Вета нежно провела пальцами по этому, подперла ладонью щеку и уставилась на Башмакова с таким обожанием, что он даже застеснялся вскочившего на щеке прыщика.
— Олешек, знаешь, мне кажется, лучше все-таки ей сказать, а то как-то нечестно получается. Если ты все объяснишь, она тебя отпустит. Ведь ты сам говоришь — между вами уже ничего нет.
— А если не отпустит?
— Тогда мы убежим. А потом ты ей с Кипра напишешь письмо.
— Как будет «побег» по-английски?
— А вы разве еще не проходили? «Escape». «Побег» будет «escape»…
— Значит, «беглец» будет «искейпер»? Нет, лучше — «эскейпер». Это как «эсквайр»…
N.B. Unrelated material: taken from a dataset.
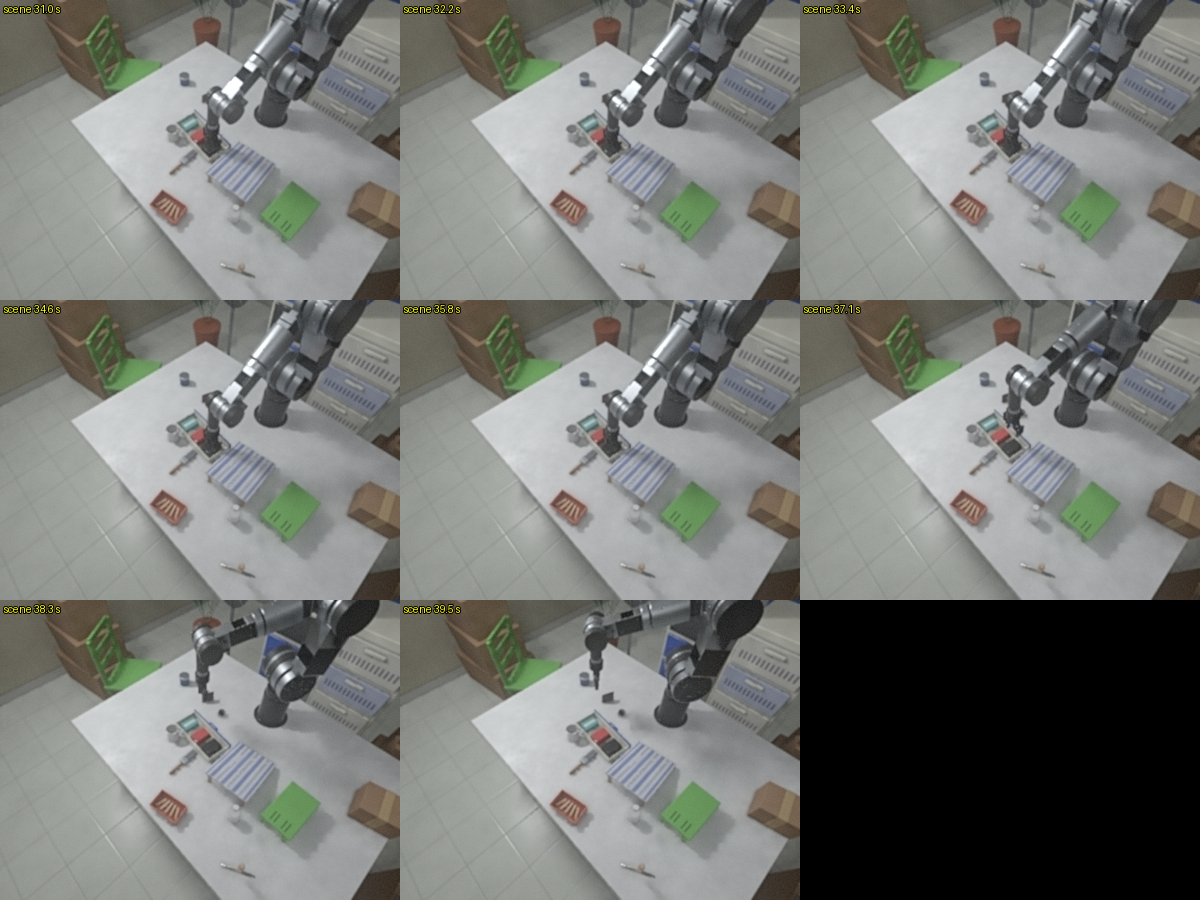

— «Эскейпер»? Такого слова, кажется, нет… — она нахмурилась, припоминая. — Точно нет. «Беглец» будет «runaway».
— Жалко.
— Чего жалко?
— Что нет такого слова — «эскейпер». Представляешь, тебя спрашивают: «Вы беглец?» А ты отвечаешь: «Нет, я — эскейпер!»
— Не забудь, «эскейпер», — она чмокнула его в щеку, — мы улетаем в понедельник вечером!
— То fly away. Это мы уже проходили…
— Ты нарочно дурачишься?
— Я не дурачусь. В понедельник я буду готов.
— Не слышу радости в голосе!
— Буду готов! — пионеристо повторил Башмаков.
— Слушай, Олешек, — засмеялась Вета, — а я тебе прямо сейчас еще одно прозвище придумала!
— Да-а?
— Да! Эс-кей-пер-чик!
— Какой еще такой «перчик»?
— Даже и не знаю какой…
— Сейчас узнаешь!
— Ах, пощадите мою невинность!
— Не пощажу!
— Что вы делаете, гражданин?!
— Сейчас узнаете, гражданка!
— Погоди! Не так. Поцелуй меня… всю!
— Всю или всю-всю? — спросил он, стараясь принять более типичную для сфинксов позу.